There is no cure for HIV, but treatments are much more successful than they used to be, enabling people with the virus to stay healthy and live longer.
Emergency HIV drugs
If you think you have been exposed to the virus within the last 72 hours (three days), anti-HIV medication may stop you becoming infected.
For it to be effective, the medication, called post-exposure prophylaxis or PEP, must be started within 72 hours of coming into contact with the virus.
The quicker PEP is started the better, ideally within hours of coming into contact with HIV. The longer the wait, the less chance of it being effective.
PEP has been misleadingly popularised as a “morning-after pill” for HIV – a reference to the emergency pill women can take to prevent getting pregnant.
But the description is not accurate. PEP is a month-long treatment, which has serious side effects and is not guaranteed to work. The treatment involves taking the same drugs prescribed to people who have tested positive for HIV.
You may be able to get PEP from:
- sexual health clinics, or genitourinary medicine (GUM) clinics
- hospitals – usually accident and emergency (A&E) departments
- if you already have HIV, try your HIV clinic if the PEP is for someone you’ve had sex with
Not all these places in every part of the country will have PEP or be able to give it. GPs usually do not provide PEP.
Want to know more?
- Terrence Higgins Trust: post-exposure prophylaxis (PEP)
If you test positive
If you are diagnosed with HIV, you will have regular blood tests to monitor the progress of the virus before starting treatment.
You will not normally need to start treatment until the virus has begun weakening your immune system.

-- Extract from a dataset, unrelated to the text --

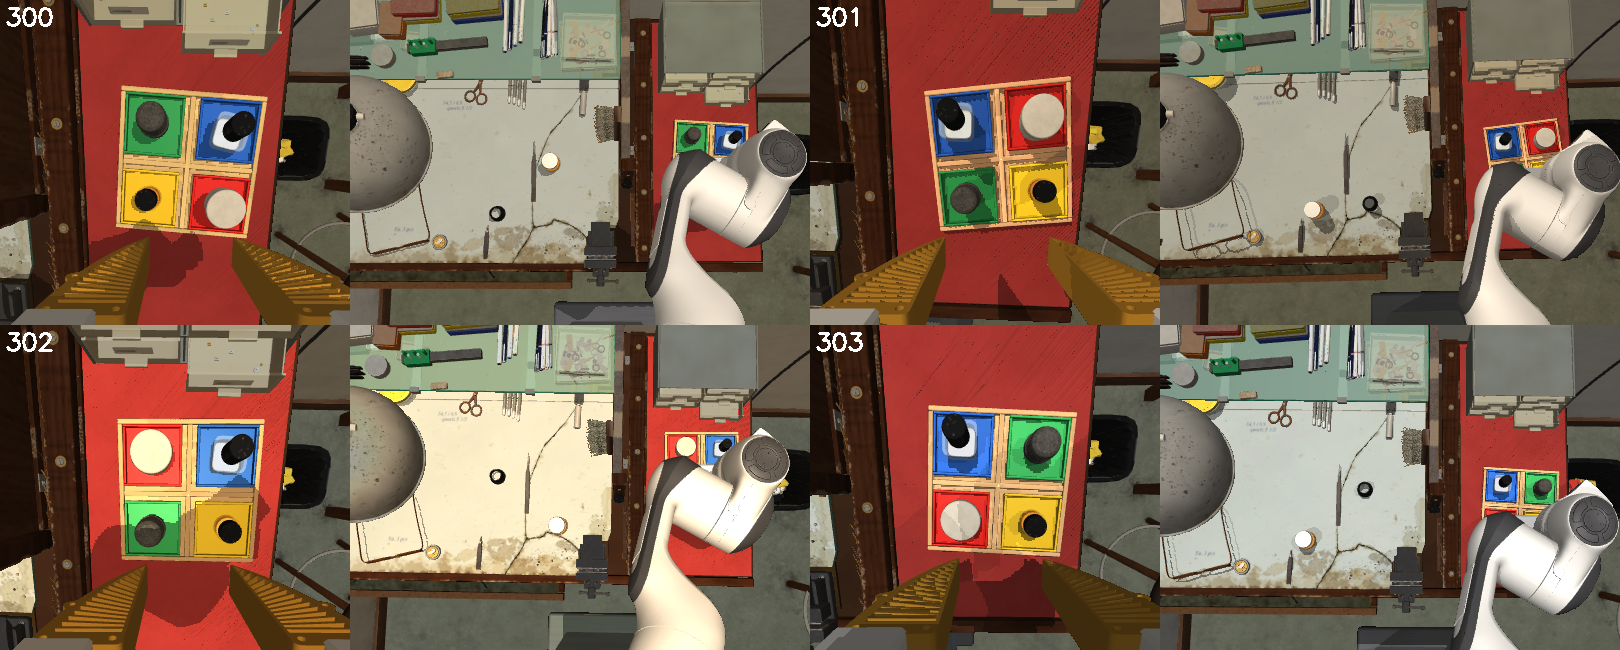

This is determined by mainly by measuring your levels of CD4, which are infection-fighting cells, in your blood.
Treatment is usually recommended to begin when your CD4 count falls to 350 or below, whether or not you have any symptoms. Treatment is also recommended to as soon as possible if your CD4 count is getting close to 350.
The aim of the treatment is to reduce the level of HIV in the blood and prevent or delay any HIV-related illnesses.
Want to know more?
- namlife: Why monitor CD4 and viral load?
- namlife: When to start treatment?
If you have another condition
If you have also been diagnosed with hepatitis B or hepatitis C, it is recommended that you start treatment when your CD4 count falls below 500.
Treatment is recommended to begin at any CD4 count if you are on radiotherapy or chemotherapy that will suppress your immune system, or if you have been diagnosed with certain other illnesses, including:
- tuberculosis
- HIV-related nephropathy (kidney
disease) - HIV-related neurocognitive (brain) illnesses
Want to know more?
Antiretroviral drugs
HIV is treated with antiretrovirals (ARVs), which work against the HIV infection by slowing down the spread of the virus in the body.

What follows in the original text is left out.